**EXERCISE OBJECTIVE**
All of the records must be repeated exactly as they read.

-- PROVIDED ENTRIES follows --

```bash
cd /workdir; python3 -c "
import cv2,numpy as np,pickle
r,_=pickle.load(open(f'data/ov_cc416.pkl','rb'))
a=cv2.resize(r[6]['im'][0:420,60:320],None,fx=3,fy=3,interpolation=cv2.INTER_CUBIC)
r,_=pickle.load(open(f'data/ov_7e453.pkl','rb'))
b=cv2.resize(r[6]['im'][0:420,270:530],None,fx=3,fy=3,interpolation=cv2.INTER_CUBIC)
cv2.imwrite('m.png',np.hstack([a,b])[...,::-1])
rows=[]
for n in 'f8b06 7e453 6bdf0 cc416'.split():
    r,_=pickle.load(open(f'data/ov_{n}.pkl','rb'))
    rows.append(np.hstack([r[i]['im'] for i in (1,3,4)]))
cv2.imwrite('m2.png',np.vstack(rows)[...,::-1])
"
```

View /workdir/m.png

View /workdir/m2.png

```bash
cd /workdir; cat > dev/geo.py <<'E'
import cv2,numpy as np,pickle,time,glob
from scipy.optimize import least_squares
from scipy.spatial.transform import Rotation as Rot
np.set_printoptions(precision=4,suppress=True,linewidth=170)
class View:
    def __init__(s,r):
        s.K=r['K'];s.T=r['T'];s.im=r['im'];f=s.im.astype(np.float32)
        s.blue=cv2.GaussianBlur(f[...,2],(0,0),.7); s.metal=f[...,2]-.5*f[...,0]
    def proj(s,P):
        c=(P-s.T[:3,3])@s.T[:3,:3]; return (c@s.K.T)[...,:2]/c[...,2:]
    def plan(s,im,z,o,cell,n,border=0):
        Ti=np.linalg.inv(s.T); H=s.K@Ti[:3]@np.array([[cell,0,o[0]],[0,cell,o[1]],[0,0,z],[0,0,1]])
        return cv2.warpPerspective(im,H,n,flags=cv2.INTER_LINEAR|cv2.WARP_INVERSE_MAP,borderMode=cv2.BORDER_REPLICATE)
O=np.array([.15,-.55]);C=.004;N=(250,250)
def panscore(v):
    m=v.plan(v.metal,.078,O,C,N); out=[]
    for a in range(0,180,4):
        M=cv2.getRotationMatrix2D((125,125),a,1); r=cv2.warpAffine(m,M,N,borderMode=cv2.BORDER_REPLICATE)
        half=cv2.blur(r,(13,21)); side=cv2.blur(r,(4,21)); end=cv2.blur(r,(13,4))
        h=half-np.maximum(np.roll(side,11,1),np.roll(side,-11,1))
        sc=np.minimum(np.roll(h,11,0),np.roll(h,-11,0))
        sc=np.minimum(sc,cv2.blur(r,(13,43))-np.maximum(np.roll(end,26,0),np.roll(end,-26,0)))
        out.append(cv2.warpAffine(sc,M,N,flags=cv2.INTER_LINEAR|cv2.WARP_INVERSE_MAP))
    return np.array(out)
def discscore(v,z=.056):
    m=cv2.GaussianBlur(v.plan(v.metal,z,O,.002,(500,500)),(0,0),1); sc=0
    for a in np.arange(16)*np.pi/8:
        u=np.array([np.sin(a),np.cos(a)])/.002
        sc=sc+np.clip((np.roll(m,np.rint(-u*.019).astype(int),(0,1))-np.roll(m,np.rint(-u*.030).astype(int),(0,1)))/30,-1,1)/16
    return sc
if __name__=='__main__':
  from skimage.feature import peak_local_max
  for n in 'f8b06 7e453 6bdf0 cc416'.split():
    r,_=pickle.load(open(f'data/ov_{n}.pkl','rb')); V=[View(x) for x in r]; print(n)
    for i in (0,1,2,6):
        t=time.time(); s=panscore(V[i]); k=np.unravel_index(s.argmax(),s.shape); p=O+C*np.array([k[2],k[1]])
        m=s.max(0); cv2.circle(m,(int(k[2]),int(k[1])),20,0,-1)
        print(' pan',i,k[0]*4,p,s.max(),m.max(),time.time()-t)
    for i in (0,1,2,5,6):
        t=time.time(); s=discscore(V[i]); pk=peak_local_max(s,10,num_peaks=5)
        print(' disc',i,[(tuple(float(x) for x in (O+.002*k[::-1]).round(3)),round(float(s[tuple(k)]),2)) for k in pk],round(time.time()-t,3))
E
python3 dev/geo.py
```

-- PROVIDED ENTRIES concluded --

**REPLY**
```bash
cd /workdir; python3 -c "
import cv2,numpy as np,pickle
r,_=pickle.load(open(f'data/ov_cc416.pkl','rb'))
a=cv2.resize(r[6]['im'][0:420,60:320],None,fx=3,fy=3,interpolation=cv2.INTER_CUBIC)
r,_=pickle.load(open(f'data/ov_7e453.pkl','rb'))
b=cv2.resize(r[6]['im'][0:420,270:530],None,fx=3,fy=3,interpolation=cv2.INTER_CUBIC)
cv2.imwrite('m.png',np.hstack([a,b])[...,::-1])
rows=[]
for n in 'f8b06 7e453 6bdf0 cc416'.split():
    r,_=pickle.load(open(f'data/ov_{n}.pkl','rb'))
    rows.append(np.hstack([r[i]['im'] for i in (1,3,4)]))
cv2.imwrite('m2.png',np.vstack(rows)[...,::-1])
"
```

View /workdir/m.png

View /workdir/m2.png

```bash
cd /workdir; cat > dev/geo.py <<'E'
import cv2,numpy as np,pickle,time,glob
from scipy.optimize import least_squares
from scipy.spatial.transform import Rotation as Rot
np.set_printoptions(precision=4,suppress=True,linewidth=170)
class View:
    def __init__(s,r):
        s.K=r['K'];s.T=r['T'];s.im=r['im'];f=s.im.astype(np.float32)
        s.blue=cv2.GaussianBlur(f[...,2],(0,0),.7); s.metal=f[...,2]-.5*f[...,0]
    def proj(s,P):
        c=(P-s.T[:3,3])@s.T[:3,:3]; return (c@s.K.T)[...,:2]/c[...,2:]
    def plan(s,im,z,o,cell,n,border=0):
        Ti=np.linalg.inv(s.T); H=s.K@Ti[:3]@np.array([[cell,0,o[0]],[0,cell,o[1]],[0,0,z],[0,0,1]])
        return cv2.warpPerspective(im,H,n,flags=cv2.INTER_LINEAR|cv2.WARP_INVERSE_MAP,borderMode=cv2.BORDER_REPLICATE)
O=np.array([.15,-.55]);C=.004;N=(250,250)
def panscore(v):
    m=v.plan(v.metal,.078,O,C,N); out=[]
    for a in range(0,180,4):
        M=cv2.getRotationMatrix2D((125,125),a,1); r=cv2.warpAffine(m,M,N,borderMode=cv2.BORDER_REPLICATE)
        half=cv2.blur(r,(13,21)); side=cv2.blur(r,(4,21)); end=cv2.blur(r,(13,4))
        h=half-np.maximum(np.roll(side,11,1),np.roll(side,-11,1))
        sc=np.minimum(np.roll(h,11,0),np.roll(h,-11,0))
        sc=np.minimum(sc,cv2.blur(r,(13,43))-np.maximum(np.roll(end,26,0),np.roll(end,-26,0)))
        out.append(cv2.warpAffine(sc,M,N,flags=cv2.INTER_LINEAR|cv2.WARP_INVERSE_MAP))
    return np.array(out)
def discscore(v,z=.056):
    m=cv2.GaussianBlur(v.plan(v.metal,z,O,.002,(500,500)),(0,0),1); sc=0
    for a in np.arange(16)*np.pi/8:
        u=np.array([np.sin(a),np.cos(a)])/.002
        sc=sc+np.clip((np.roll(m,np.rint(-u*.019).astype(int),(0,1))-np.roll(m,np.rint(-u*.030).astype(int),(0,1)))/30,-1,1)/16
    return sc
if __name__=='__main__':
  from skimage.feature import peak_local_max
  for n in 'f8b06 7e453 6bdf0 cc416'.split():
    r,_=pickle.load(open(f'data/ov_{n}.pkl','rb')); V=[View(x) for x in r]; print(n)
    for i in (0,1,2,6):
        t=time.time(); s=panscore(V[i]); k=np.unravel_index(s.argmax(),s.shape); p=O+C*np.array([k[2],k[1]])
        m=s.max(0); cv2.circle(m,(int(k[2]),int(k[1])),20,0,-1)
        print(' pan',i,k[0]*4,p,s.max(),m.max(),time.time()-t)
    for i in (0,1,2,5,6):
        t=time.time(); s=discscore(V[i]); pk=peak_local_max(s,10,num_peaks=5)
        print(' disc',i,[(tuple(float(x) for x in (O+.002*k[::-1]).round(3)),round(float(s[tuple(k)]),2)) for k in pk],round(time.time()-t,3))
E
python3 dev/geo.py
```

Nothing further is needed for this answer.